Не верил Драгоманов и в его хождение в народ, в пропаганду на Подоле, в Кириловке и под Каневом, о которой сейчас пишут в каждой биографии поэта советские историки литературы, но которая сплошь основана на домыслах. Кроме кабацких речей о Божией Матери, никаких образцов его пропаганды не знаем. Достойна развенчания и легенда о его антикрепостничестве. Дворовый человек, чье детство и молодость прошли в унизительной роли казачка в барском доме, не мог, конечно, питать теплых чувств к крепостному строю. Страдал и за родных, которых смог выкупить из неволи лишь незадолго до смерти. Но совершенно ошибочно делать из него, на основании этих биографических фактов, певца горя народного, сознательного борца против крепостного права. Крепостной крестьянин никогда не был ни героем его произведений, ни главным предметом помыслов. Ничего похожого на некрасовскую «Забытую деревню» или на «Размышления у парадного подъезда» невозможно у него найти. Слово «панщина» встречается чрезвычайно редко, фигуры барина-угнетателя совсем не видно и вся его деревня выглядит не крепостной. Люди там страдают не от рабства, а от нечастной любви, злобы, зависти, от общечеловеческих пороков и бедствий. Тарасу Григорьевичу суждено было дожить до освобождения крестьян. Начиная с 1856 года, вся Россия только и говорила, что об этом освобождении, друзья Шевченко, кирилло-мефодиевцы, ликовали; один он, бывший «крипак», не оставил нам ни в стихах, ни в прозе выражения своей радости.
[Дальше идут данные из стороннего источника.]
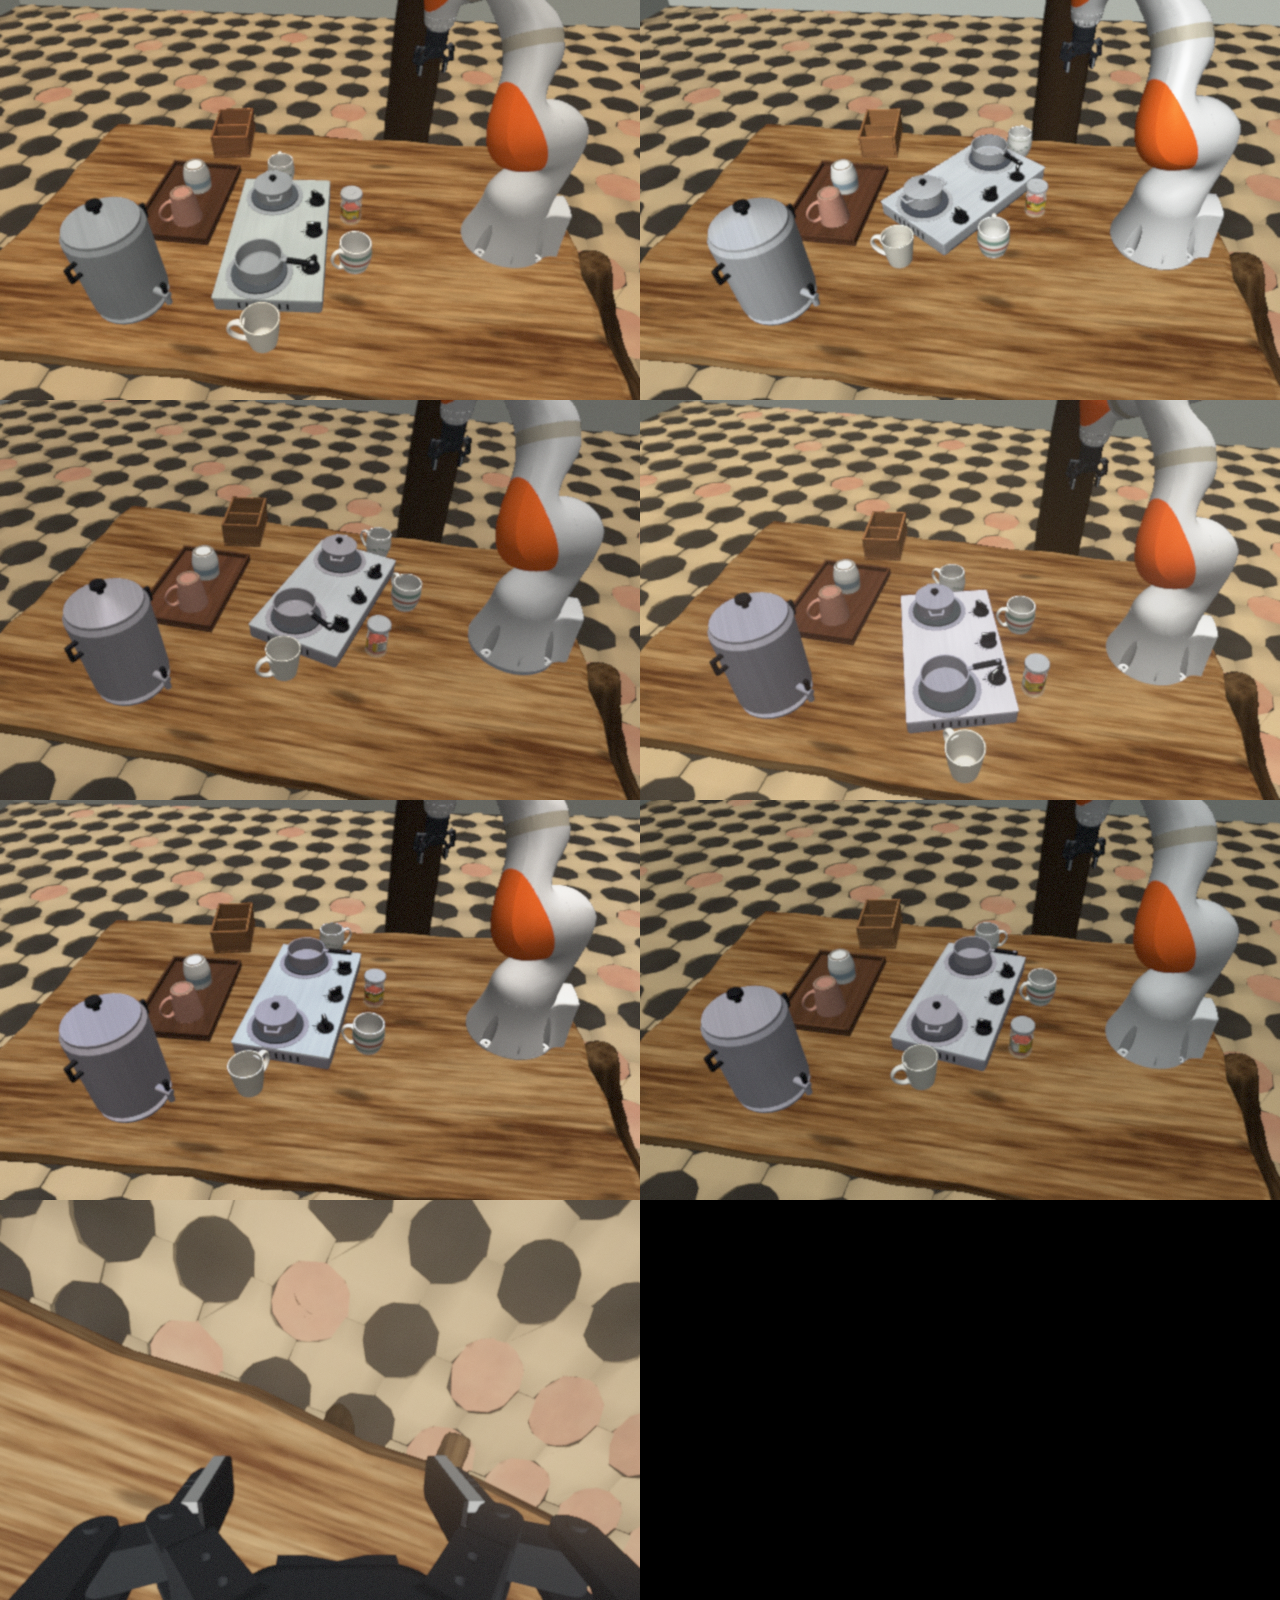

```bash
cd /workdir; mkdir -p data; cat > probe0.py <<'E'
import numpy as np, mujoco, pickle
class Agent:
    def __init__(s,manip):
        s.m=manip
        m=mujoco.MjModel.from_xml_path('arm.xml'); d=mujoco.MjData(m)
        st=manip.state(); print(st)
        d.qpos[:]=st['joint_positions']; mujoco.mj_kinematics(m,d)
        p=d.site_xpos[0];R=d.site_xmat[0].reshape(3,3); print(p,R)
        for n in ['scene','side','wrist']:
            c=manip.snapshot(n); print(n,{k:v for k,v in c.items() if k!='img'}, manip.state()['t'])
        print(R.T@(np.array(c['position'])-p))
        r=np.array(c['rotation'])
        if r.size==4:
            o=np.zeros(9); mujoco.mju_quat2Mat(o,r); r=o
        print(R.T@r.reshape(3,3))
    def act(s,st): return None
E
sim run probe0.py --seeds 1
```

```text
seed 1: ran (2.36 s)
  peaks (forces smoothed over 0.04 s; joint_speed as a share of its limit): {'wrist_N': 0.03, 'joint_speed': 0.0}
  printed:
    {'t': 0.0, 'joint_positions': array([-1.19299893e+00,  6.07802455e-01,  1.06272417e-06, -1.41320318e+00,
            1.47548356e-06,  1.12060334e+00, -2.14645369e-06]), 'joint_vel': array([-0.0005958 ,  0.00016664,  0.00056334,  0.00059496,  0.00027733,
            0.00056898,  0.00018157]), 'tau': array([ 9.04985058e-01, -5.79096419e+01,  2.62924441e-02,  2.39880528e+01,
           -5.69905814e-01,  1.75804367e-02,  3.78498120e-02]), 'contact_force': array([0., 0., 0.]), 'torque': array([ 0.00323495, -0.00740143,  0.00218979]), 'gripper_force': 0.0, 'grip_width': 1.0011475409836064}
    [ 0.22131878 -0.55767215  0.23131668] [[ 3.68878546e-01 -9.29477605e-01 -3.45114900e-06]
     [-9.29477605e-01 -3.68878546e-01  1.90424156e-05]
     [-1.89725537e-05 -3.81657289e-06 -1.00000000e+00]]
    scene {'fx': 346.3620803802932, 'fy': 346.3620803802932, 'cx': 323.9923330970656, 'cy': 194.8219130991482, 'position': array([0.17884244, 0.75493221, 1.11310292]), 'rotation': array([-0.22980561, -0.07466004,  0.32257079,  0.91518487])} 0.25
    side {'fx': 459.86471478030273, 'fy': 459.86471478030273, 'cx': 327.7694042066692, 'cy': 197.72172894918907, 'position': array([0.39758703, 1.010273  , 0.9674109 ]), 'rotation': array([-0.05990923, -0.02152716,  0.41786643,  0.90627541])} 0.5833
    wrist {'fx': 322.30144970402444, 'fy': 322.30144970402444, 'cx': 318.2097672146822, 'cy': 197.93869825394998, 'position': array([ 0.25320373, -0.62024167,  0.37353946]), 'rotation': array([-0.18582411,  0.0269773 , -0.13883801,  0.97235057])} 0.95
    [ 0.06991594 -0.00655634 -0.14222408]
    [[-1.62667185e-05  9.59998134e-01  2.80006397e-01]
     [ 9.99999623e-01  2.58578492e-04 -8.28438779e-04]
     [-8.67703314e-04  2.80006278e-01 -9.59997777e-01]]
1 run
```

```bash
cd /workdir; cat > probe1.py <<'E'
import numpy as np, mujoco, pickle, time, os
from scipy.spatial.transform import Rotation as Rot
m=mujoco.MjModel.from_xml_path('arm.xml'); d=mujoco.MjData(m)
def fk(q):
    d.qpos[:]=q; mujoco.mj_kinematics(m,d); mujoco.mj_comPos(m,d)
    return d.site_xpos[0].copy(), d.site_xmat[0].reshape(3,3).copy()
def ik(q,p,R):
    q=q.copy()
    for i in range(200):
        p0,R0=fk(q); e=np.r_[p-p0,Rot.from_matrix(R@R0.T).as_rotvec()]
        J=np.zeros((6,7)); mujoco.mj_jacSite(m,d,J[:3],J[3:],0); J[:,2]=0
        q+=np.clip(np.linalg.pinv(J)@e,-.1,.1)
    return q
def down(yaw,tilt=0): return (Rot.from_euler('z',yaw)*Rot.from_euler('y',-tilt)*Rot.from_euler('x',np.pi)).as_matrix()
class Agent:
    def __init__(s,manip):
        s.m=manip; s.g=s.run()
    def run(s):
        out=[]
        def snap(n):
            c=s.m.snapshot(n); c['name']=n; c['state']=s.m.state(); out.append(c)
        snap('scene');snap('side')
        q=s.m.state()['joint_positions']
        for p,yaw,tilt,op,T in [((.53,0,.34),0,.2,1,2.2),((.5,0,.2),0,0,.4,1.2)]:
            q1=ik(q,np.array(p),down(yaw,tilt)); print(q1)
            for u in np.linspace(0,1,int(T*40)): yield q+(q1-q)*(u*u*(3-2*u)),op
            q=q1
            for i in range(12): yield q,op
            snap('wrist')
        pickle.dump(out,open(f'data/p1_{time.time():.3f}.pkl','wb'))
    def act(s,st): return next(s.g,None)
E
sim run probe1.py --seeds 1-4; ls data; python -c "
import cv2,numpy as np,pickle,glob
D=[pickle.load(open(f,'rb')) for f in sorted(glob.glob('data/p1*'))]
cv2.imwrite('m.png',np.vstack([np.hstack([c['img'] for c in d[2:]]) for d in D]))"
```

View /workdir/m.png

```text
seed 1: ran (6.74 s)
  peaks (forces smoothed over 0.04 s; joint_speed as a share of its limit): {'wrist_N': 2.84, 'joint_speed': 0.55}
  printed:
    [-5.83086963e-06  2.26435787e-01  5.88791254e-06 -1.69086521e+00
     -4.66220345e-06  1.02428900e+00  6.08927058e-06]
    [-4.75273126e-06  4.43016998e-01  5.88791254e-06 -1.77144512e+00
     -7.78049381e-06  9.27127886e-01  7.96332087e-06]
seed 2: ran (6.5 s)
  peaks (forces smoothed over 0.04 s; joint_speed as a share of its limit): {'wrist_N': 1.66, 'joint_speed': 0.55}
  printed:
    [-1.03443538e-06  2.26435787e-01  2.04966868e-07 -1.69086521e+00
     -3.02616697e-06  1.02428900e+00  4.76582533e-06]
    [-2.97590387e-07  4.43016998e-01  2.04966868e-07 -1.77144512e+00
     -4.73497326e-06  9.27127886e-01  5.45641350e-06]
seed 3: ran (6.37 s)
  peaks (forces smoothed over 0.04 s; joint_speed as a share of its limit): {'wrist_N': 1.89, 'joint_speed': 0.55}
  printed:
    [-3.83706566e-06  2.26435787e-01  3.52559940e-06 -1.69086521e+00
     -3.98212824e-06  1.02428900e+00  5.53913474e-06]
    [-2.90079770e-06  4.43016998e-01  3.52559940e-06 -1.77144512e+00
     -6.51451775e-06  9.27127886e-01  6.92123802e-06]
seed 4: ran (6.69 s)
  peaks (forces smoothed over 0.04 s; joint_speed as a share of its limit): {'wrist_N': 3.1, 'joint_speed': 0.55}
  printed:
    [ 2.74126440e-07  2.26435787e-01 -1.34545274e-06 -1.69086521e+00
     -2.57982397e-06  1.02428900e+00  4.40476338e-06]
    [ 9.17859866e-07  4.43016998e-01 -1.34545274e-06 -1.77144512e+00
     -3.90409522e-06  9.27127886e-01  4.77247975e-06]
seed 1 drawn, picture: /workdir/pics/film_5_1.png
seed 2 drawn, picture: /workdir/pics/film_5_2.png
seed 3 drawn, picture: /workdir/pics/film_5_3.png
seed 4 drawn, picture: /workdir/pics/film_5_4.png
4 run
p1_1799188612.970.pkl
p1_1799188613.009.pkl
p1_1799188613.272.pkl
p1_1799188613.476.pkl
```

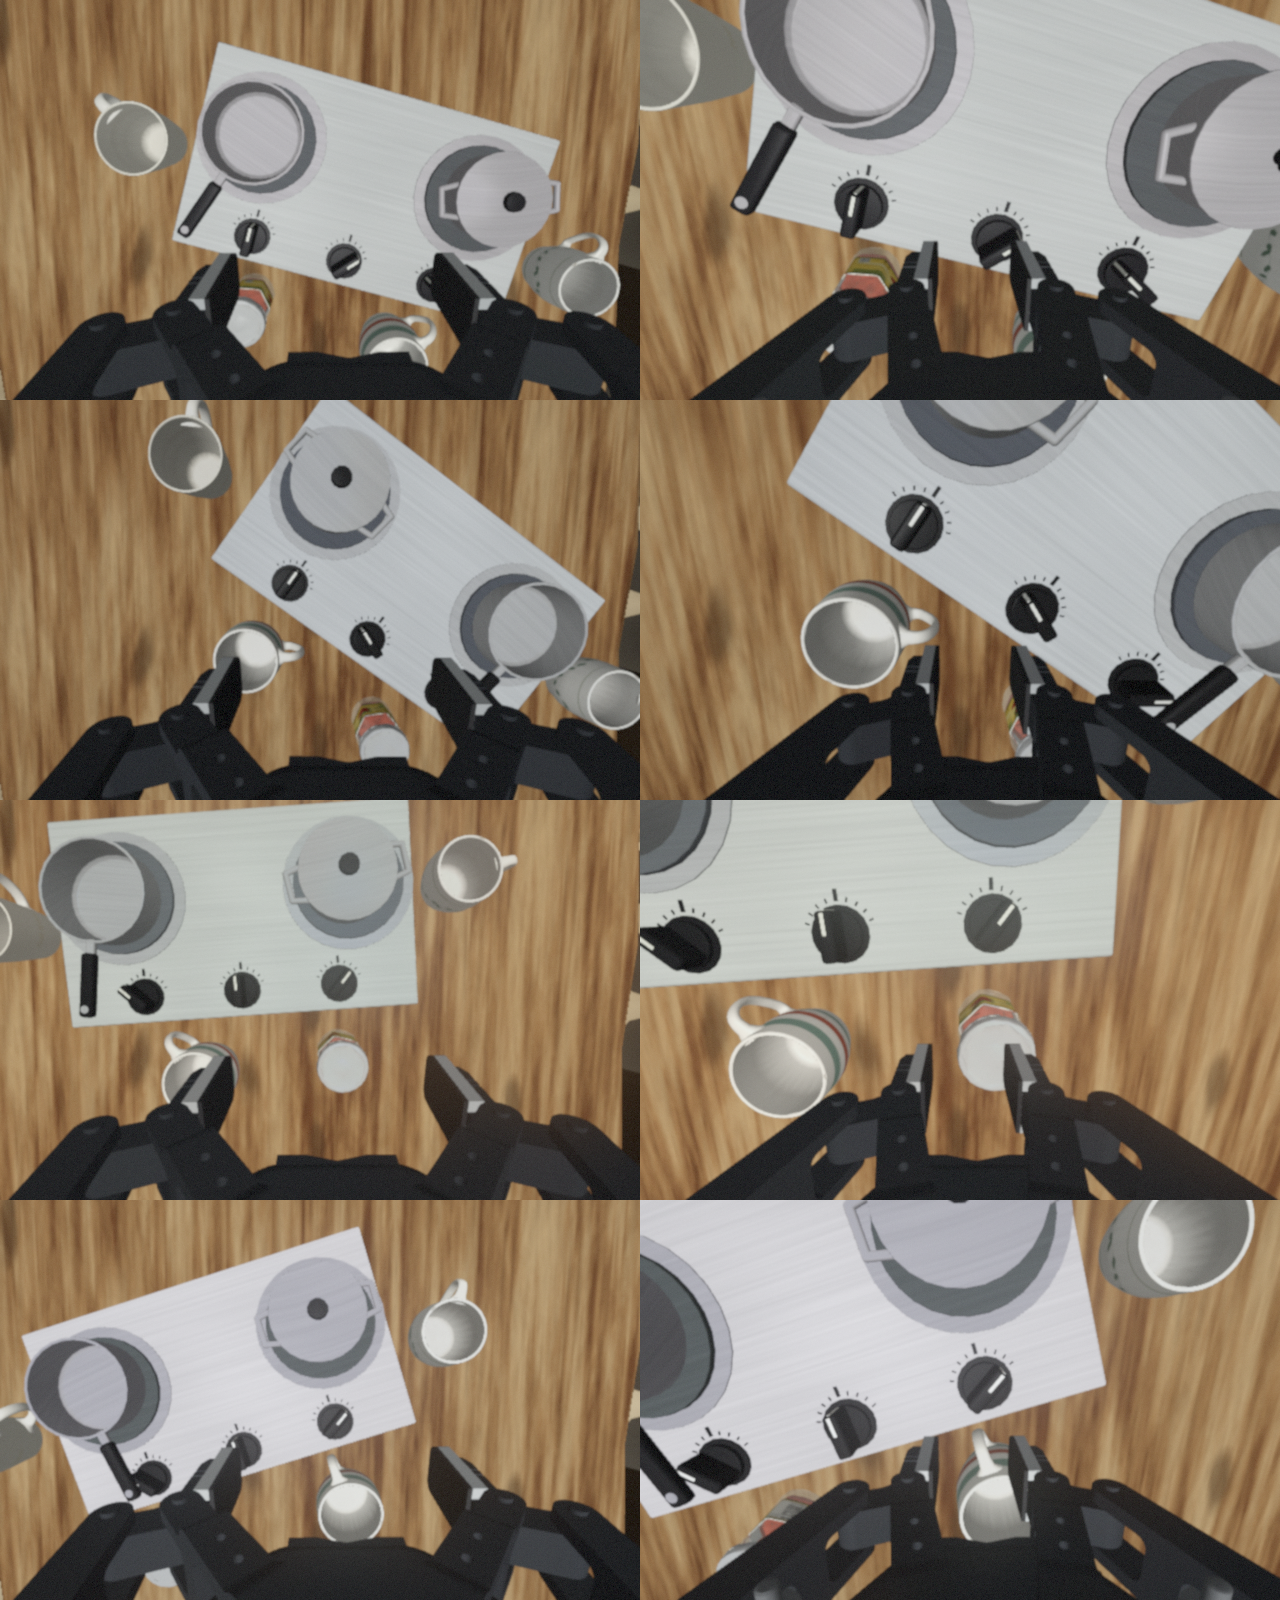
Не было у него и связей с русскими революционными демократами; он, попросту, ни с кем из них не был знаком, если не считать петрашевца Момбелли, виденного им, как-то раз, на квартире у Гребенки. Да и что представляли собой революционные демократы того времени? Мечтатели, утописты, последователи Фурье и Сэн-Симона, либо только что нарождавшиеся поборники общинного социализма. Найдите в литературном наследии Шевченко хоть какой-нибудь след этих идей. Даже причастность его к Кирилло-Мефодиевскому Братству, послужившая причиной ареста и ссылки, была более случайной, чем причастность Достоевского к кружку Петрашевцев.
Но если не социалист и не «революционный демократ», то гайдамак и пугачевец глубоко сидели в Шевченко. В нем было много злобы, которую поэт, казалось, не знал на кого и на что излить. Он воспитался на декабристской традиции, называл декабристов не иначе, как «святыми мучениками», но воспринял их якобинизм не в идейном, а в эмоциональном плане. Ни об их конституциях, ни о преобразовательных планах ничего, конечно, не знал; не знал и о вдохновлявшей их западно-европейской идеологии. Знал только, что это были люди, дерзнувшие восстать против власти, и этого было достаточно для его симпатий к ним. Не в трактатах Пестеля и Никиты Муравьева, а в «цареубийственных» стихах Рылеева и Бестужева увидел он свой декабризм.
В этом плане и воздавал он дань своим предшественникам.
Особенно сильно звучит у него нота «на царя!».
Здесь мы вряд ли согласимся с оценкой Драгоманова, невысоко ставившего такую продукцию поэта. С литературной точки зрения, она в самом деле не заслуживает внимания, но как документ политического настроения, очень интересна.
Драгоманов судил о Шевченко с теоретических высот европейского социализма, ему нужны были не обличения «неправд» царей на манер библейских пророков, а протест против политической системы самодержавия. Шевченко не мог, конечно, подняться до этого, но духовный его «якобинизм» от этого не умаляется.
На русскую шестидесятническую интеллигенцию стихи его действовали гораздо сильнее, чем методические поучения Драгоманова. Он — образец революционера не по разуму, а по темпераменту.
Кроме «царей», однако, никаких других предметов его бунтарских устремлений не находим. Есть один-два выпада против своих украинских помещиков, но это не бунт, а что-то вроде общественно-политической элегии.